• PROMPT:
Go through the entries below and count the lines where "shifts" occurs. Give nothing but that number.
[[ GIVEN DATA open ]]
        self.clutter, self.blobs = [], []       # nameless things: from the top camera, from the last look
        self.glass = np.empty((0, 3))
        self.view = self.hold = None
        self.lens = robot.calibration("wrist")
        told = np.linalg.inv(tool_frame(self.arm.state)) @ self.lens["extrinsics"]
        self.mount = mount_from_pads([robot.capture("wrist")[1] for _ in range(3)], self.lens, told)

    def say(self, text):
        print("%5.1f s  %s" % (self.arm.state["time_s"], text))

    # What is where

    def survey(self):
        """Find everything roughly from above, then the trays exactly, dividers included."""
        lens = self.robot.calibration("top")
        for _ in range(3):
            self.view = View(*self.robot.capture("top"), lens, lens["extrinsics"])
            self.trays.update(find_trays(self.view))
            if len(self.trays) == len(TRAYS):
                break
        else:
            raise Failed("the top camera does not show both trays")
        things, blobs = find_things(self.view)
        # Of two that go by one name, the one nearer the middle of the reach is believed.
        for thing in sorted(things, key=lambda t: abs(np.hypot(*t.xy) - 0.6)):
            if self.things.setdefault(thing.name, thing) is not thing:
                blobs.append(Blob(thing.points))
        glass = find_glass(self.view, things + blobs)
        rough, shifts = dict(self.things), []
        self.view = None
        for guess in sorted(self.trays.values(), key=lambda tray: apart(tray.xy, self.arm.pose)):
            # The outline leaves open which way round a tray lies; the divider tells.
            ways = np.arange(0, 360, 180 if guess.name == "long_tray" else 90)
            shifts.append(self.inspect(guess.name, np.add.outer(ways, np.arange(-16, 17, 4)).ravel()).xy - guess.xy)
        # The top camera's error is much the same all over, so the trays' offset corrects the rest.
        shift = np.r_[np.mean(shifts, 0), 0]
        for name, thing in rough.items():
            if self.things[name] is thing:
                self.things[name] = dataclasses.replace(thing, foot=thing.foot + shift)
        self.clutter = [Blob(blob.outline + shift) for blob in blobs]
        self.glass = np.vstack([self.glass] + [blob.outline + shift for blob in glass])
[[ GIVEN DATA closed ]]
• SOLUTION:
3